Der Mittelständler, der spezialisiert ist auf die Fertigung von Auspuffen. Oder der große Zulieferer, der Einspritzanlagen für Dieselmotoren baut: Was wird aus ihnen, wenn die Elektromobilität sich durchsetzt? Unter Betriebsräten und Gewerkschaftern geht die Angst vor einem massiven Jobabbau um. Experten des Fraunhofer-Instituts für Arbeitswirtschaft und Organisation (IAO) haben es hochgerechnet und kommen zu dem Ergebnis, dass bis 2030 hierzulande rund 100.000 Arbeitsplätze wegfallen könnten. Jörg Hofmann, IG-Metall-Vorsitzender, fordert von der Politik eine „zielgerichtete Industrie- und Beschäftigungspolitik.“
Der von der Gewerkschaft vorgestellte Vorabbericht hat Gewicht. Denn die Studie wurde nicht nur von der IG Metall, sondern auch von den drei deutschen Autobauern (VW, Daimler, BMW), von wichtigen Zulieferern (Bosch, Schaeffler, ZF, Mahle) und von der Autolobby VDA getragen. Sie kommt zu einem Zeitpunkt, da in der EU über die Verschärfung der Vorgaben für den CO2-Ausstoß von Autos bis 2030 diskutiert wird.

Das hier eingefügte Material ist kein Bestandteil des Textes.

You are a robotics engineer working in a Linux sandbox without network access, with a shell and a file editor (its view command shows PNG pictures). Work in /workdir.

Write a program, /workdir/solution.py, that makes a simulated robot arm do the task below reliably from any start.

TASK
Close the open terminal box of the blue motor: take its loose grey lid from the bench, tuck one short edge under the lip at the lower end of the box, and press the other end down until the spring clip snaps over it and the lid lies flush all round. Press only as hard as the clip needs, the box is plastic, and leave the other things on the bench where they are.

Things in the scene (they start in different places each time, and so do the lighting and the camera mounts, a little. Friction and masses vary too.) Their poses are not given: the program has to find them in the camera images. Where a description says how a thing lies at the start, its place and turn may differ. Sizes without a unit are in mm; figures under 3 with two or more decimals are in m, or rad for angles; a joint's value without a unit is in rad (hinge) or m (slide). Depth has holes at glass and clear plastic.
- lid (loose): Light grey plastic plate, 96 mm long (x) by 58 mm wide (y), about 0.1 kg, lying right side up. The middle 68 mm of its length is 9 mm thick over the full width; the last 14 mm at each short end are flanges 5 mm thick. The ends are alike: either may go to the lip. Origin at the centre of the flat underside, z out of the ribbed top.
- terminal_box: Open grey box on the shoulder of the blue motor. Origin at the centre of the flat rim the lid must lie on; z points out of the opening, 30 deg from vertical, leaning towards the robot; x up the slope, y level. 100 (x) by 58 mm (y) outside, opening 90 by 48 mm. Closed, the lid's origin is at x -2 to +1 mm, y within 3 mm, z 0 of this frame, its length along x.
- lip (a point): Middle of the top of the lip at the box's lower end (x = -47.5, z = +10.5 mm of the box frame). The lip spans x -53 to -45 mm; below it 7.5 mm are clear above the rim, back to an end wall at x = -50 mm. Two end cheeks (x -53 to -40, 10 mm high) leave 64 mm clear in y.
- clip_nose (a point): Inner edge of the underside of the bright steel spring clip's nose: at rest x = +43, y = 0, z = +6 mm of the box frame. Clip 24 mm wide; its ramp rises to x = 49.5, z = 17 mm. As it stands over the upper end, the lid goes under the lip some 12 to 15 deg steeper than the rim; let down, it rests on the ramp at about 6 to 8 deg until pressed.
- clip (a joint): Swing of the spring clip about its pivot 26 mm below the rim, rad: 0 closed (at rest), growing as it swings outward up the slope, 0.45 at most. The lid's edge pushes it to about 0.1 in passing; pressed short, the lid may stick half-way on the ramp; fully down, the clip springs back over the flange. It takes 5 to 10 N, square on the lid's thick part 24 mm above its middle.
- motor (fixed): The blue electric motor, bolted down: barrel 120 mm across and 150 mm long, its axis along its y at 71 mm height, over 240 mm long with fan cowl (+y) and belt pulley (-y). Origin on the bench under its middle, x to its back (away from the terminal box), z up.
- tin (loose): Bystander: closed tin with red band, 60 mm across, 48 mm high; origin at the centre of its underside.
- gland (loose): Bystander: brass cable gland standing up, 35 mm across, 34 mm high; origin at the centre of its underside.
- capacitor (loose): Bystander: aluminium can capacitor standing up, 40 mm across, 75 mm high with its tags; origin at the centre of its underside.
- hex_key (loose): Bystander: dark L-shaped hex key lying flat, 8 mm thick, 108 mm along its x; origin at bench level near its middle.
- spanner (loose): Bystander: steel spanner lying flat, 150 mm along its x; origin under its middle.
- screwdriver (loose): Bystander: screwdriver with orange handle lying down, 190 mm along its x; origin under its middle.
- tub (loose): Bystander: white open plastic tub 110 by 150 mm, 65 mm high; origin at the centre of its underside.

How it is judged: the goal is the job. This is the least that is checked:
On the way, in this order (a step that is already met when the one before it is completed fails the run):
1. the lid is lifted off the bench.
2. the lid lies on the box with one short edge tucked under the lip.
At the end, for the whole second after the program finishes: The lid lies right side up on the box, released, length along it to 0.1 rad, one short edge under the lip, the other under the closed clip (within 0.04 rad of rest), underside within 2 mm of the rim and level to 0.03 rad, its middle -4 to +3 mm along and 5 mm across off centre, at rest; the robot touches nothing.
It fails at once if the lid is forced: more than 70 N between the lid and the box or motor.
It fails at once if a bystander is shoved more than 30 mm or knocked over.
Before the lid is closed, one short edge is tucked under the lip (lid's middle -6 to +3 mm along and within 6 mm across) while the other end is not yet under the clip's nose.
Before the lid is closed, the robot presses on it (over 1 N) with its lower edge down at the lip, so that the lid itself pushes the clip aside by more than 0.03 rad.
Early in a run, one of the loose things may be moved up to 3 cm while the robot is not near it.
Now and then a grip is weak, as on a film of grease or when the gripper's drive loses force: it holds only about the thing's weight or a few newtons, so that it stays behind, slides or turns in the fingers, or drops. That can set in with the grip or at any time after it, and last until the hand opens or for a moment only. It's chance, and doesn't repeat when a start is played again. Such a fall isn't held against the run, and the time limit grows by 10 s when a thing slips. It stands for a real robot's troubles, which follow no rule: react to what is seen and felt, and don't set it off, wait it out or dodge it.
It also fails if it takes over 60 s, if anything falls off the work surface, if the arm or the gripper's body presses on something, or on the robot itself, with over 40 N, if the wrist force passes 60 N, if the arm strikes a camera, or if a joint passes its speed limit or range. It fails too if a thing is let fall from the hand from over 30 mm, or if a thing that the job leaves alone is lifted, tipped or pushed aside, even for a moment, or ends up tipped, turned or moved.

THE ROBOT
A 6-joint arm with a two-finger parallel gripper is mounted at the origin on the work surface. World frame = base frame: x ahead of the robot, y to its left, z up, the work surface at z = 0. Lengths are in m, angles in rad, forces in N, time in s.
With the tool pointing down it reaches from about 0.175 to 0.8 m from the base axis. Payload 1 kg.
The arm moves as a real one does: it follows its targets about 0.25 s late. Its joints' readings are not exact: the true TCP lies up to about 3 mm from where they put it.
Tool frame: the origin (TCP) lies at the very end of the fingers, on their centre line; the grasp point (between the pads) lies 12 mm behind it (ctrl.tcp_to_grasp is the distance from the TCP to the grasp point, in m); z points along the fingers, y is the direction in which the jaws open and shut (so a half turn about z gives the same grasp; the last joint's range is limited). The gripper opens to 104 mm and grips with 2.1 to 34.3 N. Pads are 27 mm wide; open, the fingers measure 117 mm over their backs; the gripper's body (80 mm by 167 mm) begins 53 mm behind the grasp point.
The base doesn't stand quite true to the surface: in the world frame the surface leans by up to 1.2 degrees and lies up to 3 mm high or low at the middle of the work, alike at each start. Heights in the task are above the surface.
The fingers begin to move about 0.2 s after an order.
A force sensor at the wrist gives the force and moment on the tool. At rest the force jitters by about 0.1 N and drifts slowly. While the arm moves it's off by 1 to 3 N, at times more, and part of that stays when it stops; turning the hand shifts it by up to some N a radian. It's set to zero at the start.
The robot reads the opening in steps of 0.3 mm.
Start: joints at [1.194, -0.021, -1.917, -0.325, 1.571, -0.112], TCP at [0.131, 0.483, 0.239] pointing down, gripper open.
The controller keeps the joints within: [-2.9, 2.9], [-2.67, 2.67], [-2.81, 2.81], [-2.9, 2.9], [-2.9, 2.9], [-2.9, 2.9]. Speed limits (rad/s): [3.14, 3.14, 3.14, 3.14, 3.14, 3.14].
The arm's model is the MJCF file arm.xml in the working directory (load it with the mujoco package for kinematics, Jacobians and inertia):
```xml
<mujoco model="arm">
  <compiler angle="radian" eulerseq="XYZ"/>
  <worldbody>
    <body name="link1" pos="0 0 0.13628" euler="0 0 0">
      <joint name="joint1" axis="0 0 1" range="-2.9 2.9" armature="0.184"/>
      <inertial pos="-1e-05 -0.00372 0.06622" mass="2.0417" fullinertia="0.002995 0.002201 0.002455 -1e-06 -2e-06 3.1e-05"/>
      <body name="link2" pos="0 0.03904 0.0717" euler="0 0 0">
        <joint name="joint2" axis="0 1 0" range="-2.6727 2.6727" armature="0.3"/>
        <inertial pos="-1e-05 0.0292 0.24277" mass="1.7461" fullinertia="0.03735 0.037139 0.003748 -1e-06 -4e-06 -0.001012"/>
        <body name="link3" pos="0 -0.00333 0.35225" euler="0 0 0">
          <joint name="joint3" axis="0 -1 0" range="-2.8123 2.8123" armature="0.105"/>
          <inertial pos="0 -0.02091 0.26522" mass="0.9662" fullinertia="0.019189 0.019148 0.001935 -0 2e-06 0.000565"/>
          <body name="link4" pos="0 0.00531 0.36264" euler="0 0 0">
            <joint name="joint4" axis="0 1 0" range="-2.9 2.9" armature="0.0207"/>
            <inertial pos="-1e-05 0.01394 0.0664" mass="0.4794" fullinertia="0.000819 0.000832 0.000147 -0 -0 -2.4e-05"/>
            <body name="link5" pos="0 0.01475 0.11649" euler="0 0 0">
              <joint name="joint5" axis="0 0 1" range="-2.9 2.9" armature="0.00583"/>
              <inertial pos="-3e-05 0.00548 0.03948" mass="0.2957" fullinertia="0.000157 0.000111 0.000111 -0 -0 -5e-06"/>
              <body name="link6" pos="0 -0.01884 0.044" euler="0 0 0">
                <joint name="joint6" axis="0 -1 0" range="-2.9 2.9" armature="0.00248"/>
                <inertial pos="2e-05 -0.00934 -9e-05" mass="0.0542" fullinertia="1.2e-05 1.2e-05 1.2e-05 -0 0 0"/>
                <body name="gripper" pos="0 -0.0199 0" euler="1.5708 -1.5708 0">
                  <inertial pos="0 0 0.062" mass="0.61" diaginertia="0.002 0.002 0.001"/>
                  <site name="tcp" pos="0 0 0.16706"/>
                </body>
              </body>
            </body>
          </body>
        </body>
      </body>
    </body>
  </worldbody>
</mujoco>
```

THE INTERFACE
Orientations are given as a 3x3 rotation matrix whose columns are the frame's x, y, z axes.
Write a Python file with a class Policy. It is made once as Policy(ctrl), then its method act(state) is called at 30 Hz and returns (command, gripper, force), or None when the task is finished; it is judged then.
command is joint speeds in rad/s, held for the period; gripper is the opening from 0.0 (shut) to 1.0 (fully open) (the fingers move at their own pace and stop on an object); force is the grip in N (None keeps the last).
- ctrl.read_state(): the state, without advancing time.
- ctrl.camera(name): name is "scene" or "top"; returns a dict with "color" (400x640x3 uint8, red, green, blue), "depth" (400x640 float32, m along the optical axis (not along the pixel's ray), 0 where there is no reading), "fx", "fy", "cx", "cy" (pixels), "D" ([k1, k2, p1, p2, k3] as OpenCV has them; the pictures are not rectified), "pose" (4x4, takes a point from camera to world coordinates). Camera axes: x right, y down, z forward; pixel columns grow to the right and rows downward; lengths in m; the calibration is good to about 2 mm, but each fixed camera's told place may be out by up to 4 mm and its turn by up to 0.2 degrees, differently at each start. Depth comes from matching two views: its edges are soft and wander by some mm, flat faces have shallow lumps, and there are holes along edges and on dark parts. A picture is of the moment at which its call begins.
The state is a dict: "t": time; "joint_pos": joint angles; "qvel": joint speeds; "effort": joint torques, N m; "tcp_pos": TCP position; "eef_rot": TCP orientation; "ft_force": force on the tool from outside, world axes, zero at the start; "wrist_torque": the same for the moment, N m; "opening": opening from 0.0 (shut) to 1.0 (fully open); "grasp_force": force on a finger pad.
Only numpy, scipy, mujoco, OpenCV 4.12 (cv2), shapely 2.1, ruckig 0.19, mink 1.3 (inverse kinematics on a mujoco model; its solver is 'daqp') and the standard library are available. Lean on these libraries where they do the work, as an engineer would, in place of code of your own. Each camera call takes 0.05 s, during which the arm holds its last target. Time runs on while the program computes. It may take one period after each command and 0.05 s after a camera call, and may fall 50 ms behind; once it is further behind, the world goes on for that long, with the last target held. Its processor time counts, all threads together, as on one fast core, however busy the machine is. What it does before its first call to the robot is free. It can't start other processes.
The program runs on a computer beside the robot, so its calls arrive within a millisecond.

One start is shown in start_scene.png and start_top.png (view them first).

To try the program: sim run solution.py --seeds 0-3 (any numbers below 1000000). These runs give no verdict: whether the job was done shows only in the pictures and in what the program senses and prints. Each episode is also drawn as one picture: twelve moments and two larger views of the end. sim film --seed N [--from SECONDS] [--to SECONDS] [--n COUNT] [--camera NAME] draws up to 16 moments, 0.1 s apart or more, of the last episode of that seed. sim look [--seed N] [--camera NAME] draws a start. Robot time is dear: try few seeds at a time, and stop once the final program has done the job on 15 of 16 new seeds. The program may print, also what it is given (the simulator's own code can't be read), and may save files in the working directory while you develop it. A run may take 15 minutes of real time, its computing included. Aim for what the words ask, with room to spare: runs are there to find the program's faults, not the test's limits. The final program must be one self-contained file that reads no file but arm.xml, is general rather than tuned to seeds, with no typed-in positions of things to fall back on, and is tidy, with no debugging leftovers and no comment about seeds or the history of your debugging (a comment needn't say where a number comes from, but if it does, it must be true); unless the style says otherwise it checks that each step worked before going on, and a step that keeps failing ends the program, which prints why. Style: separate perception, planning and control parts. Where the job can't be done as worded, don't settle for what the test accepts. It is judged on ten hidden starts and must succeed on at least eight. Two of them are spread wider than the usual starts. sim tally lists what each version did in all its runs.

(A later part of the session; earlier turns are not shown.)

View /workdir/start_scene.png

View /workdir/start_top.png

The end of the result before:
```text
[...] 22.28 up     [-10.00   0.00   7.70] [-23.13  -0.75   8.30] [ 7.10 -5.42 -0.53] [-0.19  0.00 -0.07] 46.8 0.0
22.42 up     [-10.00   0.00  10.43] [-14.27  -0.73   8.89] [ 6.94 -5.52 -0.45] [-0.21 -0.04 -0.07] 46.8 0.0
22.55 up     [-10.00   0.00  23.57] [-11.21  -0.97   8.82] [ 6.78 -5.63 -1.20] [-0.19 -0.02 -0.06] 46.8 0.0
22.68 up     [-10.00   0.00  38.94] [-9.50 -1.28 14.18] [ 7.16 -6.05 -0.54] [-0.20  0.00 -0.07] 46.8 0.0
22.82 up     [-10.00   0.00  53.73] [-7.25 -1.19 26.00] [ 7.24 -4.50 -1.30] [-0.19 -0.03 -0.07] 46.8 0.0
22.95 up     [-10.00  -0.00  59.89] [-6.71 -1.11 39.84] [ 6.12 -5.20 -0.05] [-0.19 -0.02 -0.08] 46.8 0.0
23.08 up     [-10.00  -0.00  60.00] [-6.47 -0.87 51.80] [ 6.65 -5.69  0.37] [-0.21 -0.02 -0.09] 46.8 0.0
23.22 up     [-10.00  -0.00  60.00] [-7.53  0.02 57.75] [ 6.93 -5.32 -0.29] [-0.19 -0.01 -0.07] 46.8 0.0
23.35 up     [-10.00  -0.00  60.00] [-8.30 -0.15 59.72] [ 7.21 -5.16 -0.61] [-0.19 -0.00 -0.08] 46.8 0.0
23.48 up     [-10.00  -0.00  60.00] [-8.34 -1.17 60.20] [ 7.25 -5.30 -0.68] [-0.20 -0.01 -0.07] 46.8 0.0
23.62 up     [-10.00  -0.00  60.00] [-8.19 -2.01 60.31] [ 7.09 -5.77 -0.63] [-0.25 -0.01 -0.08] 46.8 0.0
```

VW-Betriebsratschef Bernd Osterloh betonte, für die Fertigung eines Golf würden heute etwa 20 Arbeitsstunden benötigt. Für ein entsprechendes Elektromobil dürfte ein Drittel weniger Aufwand anfallen. Denn die Technik eines Stromers ist erheblich simpler als bei einem Verbrenner. Eine Auspuffanlage braucht es nicht mehr.
Auch keine Einspritzanlage – dabei handelt es sich um eine hochkomplexe Apparatur, die aus rund 100 Hightech-Einzelteilen besteht. Über den Daumen besteht der Antriebsstrang eines Benziners oder Diesels aus 1200 Komponenten, der eines E-Autos aus 200. Viele kommen von Bosch. Hartwig Geisel, Betriebsratschef des Stuttgarter Zulieferers, blickt nicht gerade optimistisch in die Zukunft.
„Bei uns wird mit einem Verhältnis von zehn zu eins gerechnet.“ Soll heißen: Wo heute hundert Frauen und Männer Bauteile für ein Diesel-Auto bauen, werden eines Tages nur noch zehn Beschäftigte Komponenten für E-Aggregate fertigen. An Standorten, die auf Verbrennertechnik spezialisiert seien, könne es sehr eng werden. Und diese würden dann zum Teil auch noch in strukturschwachen Gebieten liegen.
Alternative Antriebe werden mehr
Das wird laut IAO-Studie nicht nur ein Problem von Bosch werden. Der Strukturwandel schlage bei „spezialisierten Tätigkeiten“ besonders stark durch: Der Rückgang von Stückzahlen und Umsatz könne „zur Schließung von dedizierten Betriebsteilen, Standorten oder ganzen Betrieben“ führen oder einen „Technologiebruch in monostrukturellen Industrieregionen“ nach sich ziehen.
Die Fraunhofer-Wissenschaftler und IG-Metall-Chef Hofmann sehen vor allem Beschäftigte von kleinen und mittelgroßen Zulieferern in Gefahr. Denen werde es an Geld und Know-how fehlen, um die Produktion auf E-Auto-Teilen umzustellen. Die IAO-Forscher gehen davon aus, dass die alternativen Antriebe kontinuierlich mehr werden: Im Mai wurden 2310 reinrassige E-Autos und 2465 Plug-in-Hybride (Marktanteil je 0,8 Prozent) neu zugelassen.
Bis zum Jahr 2030 sollen es 25 und 15 Prozent werden. Die Wissenschaftler haben auf betrieblicher Ebene durchgespielt, wie dies konkret die Fertigung der Komponenten des Antriebsstrangs verändert. Das Gesamtergebnis: Etwa 100.000 von insgesamt 200.000 Jobs in der Produktion von Motoren und Getrieben könnten bis 2030 wegfallen. Im Gegenzug könnten 25.000 neue Arbeitsplätze in der Fertigung von E-Antrieben neu entstehen.